Leah stepped forward. "We’re here now. What do you need?"
Sael looked at her daughter. At the transformation she wore like a second skin. At the dragon who’d flown her across an ocean.
"An opening," she said. "Gornak doesn’t come out of that fortress. He sends his army to do his fighting. If we’re going to reach his core, we need someone to punch through his defenses. Someone whose power he can’t ignore."
Owen understood. "He’ll come for me. A dragon carrying Dominus’s and Vorthraxx’s blood? He’ll want my core. He’ll want to present it to Vorthraxx when the Desecrator returns."
"You’ll be bait then" Leah said.
"Yeah, I’ll be the worm on the hook for the big fish to bite on." Owen met her eyes. "Can you find the core if I draw him out?"
Leah’s jaw tightened. She looked at Sael—at the exhausted warriors, the burning capital, the fortress of bones rising where her home used to be.
"I’ll find it," she said. "Just keep him busy."
---
Owen flew alone.
He circled the fortress once. Twice. Let his scales catch the firelight, let his shadow fall across the bone-white walls, let every undead creature in the valley see what was coming.
The fortress shuddered.
A rift tore open at its base, and Gornak emerged.
He wasn’t like Azmireth. He wasn’t like Malachar. He was something older, vastly not humanoid with a purple skin, something that had been dead longer than it had been alive. His body was skeletal beneath robes of blackened stitched flesh. His eyes were points of purple fire in hollow sockets. His hands, visible at the ends of too-long sleeves, were nothing but bone.
But when he spoke, his voice was smooth. Cultured. Almost kind.
"The Dragon King’s heir, the master’s brother..." He spread his arms. "I’ve heard so much about you. Azmireth spoke of your fire. Malachar wailed of your determination. The Desecrator himself has mentioned you in his commands."
Owen landed fifty meters from the demon. "Didn’t know I’m so famous."

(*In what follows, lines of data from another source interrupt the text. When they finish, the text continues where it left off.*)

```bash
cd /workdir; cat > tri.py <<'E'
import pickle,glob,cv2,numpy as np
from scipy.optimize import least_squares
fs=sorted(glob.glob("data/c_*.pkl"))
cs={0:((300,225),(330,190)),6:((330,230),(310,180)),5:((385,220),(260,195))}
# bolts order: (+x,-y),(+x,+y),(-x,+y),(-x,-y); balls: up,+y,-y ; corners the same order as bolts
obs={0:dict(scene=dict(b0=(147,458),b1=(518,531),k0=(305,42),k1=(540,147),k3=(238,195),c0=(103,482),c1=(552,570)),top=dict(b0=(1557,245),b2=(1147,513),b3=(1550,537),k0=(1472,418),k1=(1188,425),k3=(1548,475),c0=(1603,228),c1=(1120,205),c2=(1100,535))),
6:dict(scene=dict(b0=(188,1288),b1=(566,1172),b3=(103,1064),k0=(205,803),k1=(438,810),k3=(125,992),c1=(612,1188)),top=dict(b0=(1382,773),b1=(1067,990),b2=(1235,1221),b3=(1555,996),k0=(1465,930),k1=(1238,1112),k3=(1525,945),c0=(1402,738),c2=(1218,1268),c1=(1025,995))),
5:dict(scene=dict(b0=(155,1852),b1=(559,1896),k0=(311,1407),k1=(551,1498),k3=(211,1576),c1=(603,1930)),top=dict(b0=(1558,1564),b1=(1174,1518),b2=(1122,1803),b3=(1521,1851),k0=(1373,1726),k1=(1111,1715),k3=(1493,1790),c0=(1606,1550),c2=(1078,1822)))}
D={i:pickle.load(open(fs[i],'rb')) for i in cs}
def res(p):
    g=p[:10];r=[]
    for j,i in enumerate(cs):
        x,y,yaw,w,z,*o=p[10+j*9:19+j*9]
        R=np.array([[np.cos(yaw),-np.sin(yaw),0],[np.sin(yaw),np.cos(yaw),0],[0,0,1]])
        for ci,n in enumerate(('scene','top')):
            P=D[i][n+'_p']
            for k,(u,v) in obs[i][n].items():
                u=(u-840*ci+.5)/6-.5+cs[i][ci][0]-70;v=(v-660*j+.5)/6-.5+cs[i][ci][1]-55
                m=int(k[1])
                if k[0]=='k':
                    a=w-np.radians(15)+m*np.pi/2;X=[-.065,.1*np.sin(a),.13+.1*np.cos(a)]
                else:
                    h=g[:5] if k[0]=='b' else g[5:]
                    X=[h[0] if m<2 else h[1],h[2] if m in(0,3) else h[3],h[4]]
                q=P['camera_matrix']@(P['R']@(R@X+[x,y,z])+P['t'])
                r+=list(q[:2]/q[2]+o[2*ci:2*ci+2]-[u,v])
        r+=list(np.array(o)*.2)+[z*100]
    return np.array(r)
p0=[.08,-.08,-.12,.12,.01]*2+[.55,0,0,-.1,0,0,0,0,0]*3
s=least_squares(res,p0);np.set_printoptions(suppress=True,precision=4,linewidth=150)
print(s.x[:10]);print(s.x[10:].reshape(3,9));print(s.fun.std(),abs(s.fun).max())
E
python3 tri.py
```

"Hmm, yes little celebrity" Gornak gestured at the fortress, the army, the burning savanna. "The seal on the demon continent weakens slowly and i have emerged. No army. No support. Just myself and my arts." He smiled, a rictus of bone and shadow. "And Look what I’ve built."
"You’ve built a graveyard."
"Yes. And soon, you’ll be part of it."
He raised his hands and the earth erupted.
Skeletons clawed their way out of the ground, They came by the hundreds, then thousands, forming ranks, raising weapons, marching toward the dragon who’d dared to challenge their master.
Fwoosh!
Owen breathed fire.
The first wave of skeletons were incinerated. The second wave stepped over their ashes. The third wave kept coming.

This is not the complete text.